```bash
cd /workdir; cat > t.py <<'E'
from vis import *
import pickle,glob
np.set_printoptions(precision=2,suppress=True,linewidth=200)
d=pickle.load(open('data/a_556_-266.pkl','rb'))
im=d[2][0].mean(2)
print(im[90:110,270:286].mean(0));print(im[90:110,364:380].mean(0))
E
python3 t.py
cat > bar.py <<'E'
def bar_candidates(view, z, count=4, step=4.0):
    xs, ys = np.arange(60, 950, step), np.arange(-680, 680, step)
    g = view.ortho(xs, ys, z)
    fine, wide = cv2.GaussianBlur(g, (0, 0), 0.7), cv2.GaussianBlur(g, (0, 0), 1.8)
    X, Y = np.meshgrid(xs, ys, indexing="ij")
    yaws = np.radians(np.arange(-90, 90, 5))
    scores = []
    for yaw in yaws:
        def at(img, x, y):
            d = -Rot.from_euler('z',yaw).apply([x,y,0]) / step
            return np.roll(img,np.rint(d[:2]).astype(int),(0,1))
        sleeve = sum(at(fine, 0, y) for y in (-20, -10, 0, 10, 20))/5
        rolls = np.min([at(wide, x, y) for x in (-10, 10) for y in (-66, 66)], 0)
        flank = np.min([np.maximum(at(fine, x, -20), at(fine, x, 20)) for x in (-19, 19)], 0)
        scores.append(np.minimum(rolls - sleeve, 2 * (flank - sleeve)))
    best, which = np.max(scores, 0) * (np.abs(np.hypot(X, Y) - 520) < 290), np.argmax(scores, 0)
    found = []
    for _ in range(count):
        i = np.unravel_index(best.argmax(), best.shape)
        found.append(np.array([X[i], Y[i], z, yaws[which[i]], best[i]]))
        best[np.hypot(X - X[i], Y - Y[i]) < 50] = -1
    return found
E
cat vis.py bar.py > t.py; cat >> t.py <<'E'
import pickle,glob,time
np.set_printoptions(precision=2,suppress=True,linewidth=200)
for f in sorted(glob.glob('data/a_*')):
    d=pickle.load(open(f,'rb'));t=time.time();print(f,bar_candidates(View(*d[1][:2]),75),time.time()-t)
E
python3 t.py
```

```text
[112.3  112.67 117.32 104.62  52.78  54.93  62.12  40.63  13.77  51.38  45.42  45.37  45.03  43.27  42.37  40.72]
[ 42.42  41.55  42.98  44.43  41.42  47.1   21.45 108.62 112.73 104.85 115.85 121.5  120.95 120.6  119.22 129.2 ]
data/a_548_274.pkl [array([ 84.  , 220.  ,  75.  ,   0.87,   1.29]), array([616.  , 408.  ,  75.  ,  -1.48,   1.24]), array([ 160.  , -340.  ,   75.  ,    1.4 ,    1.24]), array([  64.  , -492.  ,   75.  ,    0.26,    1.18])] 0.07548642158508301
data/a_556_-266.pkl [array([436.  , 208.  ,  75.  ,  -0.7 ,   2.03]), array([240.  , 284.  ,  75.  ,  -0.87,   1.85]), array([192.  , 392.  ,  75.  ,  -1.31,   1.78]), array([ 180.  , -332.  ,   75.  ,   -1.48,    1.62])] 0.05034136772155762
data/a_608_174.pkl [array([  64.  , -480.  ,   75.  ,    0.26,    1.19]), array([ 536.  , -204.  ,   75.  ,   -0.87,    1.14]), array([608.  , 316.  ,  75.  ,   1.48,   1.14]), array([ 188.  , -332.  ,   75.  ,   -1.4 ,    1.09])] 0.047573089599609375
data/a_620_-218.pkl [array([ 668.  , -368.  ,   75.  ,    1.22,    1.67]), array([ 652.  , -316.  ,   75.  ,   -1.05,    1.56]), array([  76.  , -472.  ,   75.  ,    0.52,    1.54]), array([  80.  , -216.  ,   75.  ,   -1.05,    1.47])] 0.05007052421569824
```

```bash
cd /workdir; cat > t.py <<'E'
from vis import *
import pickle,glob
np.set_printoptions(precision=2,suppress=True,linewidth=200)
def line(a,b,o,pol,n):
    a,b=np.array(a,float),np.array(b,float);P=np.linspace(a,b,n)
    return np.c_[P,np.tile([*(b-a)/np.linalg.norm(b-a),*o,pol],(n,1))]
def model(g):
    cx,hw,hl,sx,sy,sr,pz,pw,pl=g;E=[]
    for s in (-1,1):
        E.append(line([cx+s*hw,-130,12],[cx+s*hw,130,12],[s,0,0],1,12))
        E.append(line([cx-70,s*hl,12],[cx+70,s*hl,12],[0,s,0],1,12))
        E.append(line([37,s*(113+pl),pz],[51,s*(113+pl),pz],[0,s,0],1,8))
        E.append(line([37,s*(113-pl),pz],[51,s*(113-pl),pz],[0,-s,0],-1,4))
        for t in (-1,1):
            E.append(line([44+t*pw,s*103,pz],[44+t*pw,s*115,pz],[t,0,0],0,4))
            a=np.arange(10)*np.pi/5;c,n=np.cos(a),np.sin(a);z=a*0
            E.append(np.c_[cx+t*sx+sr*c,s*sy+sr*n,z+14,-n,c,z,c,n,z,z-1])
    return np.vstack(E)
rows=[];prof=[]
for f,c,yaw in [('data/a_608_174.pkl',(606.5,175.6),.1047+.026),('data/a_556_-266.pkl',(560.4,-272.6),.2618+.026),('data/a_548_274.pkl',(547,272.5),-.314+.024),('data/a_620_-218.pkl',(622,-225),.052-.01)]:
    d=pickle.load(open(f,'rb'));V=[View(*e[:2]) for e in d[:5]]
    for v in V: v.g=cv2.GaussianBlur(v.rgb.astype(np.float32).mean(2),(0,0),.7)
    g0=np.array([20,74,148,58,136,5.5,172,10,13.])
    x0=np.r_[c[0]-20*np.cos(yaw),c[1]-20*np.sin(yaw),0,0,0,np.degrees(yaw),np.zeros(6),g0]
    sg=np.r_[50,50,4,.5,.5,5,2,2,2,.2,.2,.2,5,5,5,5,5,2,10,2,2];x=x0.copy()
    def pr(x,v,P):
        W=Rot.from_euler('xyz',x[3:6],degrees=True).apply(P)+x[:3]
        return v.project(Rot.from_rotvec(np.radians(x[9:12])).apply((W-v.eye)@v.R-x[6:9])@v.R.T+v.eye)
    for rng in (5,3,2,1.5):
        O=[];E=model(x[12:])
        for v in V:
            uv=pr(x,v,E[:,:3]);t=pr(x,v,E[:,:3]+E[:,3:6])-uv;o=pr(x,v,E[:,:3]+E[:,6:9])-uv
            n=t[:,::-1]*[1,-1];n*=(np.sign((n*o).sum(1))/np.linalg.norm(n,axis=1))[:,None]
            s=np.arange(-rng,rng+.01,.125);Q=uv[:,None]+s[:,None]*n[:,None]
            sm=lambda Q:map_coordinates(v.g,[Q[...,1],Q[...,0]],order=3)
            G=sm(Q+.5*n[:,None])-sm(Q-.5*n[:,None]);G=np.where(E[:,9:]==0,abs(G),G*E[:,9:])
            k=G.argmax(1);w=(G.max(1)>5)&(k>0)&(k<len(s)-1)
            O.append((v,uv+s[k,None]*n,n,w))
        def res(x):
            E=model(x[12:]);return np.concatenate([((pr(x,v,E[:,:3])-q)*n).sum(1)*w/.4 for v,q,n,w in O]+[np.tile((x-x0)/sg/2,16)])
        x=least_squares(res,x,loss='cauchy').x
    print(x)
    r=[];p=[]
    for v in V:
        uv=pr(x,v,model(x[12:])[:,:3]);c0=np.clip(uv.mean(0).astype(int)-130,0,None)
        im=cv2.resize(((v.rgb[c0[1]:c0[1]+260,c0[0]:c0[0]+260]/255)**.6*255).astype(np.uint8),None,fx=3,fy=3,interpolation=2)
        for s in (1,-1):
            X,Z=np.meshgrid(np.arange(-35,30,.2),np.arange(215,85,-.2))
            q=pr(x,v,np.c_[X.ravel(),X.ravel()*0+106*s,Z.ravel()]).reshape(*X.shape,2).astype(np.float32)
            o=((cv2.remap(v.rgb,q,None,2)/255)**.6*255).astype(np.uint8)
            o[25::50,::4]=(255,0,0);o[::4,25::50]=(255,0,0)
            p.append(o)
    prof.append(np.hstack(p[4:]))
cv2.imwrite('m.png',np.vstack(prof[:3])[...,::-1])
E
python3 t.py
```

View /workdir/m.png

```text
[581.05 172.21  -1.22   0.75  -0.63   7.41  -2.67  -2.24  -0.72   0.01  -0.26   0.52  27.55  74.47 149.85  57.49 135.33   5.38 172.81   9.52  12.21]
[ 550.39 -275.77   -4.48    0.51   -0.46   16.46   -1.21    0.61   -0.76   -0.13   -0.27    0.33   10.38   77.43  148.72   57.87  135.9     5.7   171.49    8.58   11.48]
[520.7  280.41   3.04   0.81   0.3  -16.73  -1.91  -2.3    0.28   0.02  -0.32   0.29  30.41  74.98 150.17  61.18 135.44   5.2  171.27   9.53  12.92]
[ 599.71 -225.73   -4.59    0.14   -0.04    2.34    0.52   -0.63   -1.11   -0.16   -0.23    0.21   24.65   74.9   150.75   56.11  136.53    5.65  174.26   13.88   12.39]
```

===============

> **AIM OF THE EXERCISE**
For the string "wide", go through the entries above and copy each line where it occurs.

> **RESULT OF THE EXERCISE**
    fine, wide = cv2.GaussianBlur(g, (0, 0), 0.7), cv2.GaussianBlur(g, (0, 0), 1.8)
        rolls = np.min([at(wide, x, y) for x in (-10, 10) for y in (-66, 66)], 0)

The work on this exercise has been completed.